The Kashagan isolated carbonate platform developed from the Visean to the Bashkirian in the Pre-Caspian Basin. Sedimentation is organized in shallowing-upward cycles marked at the top by subaerial exposure surfaces. This study is based on analyses of 12 cored wells, integrated sedimentology, petrography, fluid inclusion, stable isotopes, and trace element data. We reconstructed the pore-system evolution in the platform interior and margin.

Near-surface diagenesis includes marine cement fringes followed by meteoric dissolution and cementation. Meteoric diagenesis was stronger in the Bashkirian sequence and progressively decreased down section in the Visean. The main karst surfaces are evidenced by root traces, sharp δ13C depletion, and meteoric water-fluid inclusions in calcites.

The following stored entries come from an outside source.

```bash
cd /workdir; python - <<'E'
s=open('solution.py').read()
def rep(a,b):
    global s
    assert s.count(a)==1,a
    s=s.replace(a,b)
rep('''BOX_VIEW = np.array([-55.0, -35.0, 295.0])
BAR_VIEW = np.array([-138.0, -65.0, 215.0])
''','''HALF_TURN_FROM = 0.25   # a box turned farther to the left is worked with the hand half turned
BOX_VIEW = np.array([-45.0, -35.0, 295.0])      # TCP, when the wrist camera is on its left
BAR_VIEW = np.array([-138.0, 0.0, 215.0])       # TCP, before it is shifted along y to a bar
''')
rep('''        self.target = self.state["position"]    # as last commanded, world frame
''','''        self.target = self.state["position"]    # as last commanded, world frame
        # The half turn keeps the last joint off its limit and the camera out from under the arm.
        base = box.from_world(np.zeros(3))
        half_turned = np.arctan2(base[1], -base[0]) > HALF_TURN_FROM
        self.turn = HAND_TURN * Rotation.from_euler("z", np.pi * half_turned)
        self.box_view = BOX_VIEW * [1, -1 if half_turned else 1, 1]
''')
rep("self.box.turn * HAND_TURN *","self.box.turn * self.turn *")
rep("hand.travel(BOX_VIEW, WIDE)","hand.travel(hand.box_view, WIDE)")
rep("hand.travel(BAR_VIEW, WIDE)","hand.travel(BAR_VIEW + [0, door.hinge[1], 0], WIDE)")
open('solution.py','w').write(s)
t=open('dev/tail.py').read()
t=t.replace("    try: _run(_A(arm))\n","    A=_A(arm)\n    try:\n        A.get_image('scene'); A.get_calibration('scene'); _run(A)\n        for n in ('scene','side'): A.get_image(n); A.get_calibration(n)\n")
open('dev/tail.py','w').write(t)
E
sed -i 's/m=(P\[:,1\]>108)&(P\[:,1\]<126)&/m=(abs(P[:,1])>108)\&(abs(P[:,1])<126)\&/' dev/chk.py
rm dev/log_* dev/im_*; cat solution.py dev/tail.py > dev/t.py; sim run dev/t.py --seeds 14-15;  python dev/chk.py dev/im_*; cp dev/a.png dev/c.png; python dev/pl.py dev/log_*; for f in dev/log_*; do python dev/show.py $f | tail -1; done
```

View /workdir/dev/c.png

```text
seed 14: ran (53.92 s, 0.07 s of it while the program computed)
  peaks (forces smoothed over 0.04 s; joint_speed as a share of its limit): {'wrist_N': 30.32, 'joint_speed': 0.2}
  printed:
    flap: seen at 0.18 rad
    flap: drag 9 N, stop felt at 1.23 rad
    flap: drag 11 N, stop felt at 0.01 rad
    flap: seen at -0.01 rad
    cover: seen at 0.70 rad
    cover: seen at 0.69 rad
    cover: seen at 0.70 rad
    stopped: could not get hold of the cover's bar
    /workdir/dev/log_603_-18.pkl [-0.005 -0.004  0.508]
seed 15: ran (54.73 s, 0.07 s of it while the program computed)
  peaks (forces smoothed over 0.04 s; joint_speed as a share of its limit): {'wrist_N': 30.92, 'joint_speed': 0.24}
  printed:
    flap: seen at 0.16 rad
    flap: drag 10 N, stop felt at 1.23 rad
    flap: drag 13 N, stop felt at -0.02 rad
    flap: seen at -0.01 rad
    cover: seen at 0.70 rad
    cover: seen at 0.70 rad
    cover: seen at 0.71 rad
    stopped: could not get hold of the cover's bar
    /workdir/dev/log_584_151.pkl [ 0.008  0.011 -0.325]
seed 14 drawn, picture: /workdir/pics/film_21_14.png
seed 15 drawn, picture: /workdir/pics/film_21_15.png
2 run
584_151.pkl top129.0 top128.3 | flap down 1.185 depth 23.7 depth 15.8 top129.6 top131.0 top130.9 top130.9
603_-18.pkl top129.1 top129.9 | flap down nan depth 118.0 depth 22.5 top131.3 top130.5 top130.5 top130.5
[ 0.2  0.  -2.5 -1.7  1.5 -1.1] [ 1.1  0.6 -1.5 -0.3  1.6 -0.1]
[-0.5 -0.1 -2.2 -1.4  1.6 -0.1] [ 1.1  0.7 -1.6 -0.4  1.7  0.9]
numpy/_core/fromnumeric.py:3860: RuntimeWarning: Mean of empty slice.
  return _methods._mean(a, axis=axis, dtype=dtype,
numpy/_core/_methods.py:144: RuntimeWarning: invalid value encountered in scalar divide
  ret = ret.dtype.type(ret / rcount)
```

Porosity in the platform interior follows a cyclic pattern due to the interaction of the freshwater dissolution and cementation and compaction that destroyed the porosity at the tops and bases of the cycles. Burial diagenesis, represented by some calcite cementation, did not significantly alter the cyclic porosity distribution in the platform interior. In the platform margin, porosity distribution is more heterogeneous due to more poorly defined sedimentary cyclicity and stronger burial diagenetic overprint linked to exotic fluid circulation. Basin-sourced fluids caused dissolution, cementation, and local dolomitization. These cements show bright luminescence, a high manganese content, depleted δ18O, a high homogenization temperature, and low-salinity fluid inclusions. The complex diagenetic evolution diagenesis produced better matrix porosity in the platform interior and heterogeneous porosity with larger pores and fractures but with poor matrix porosity in the platform margin.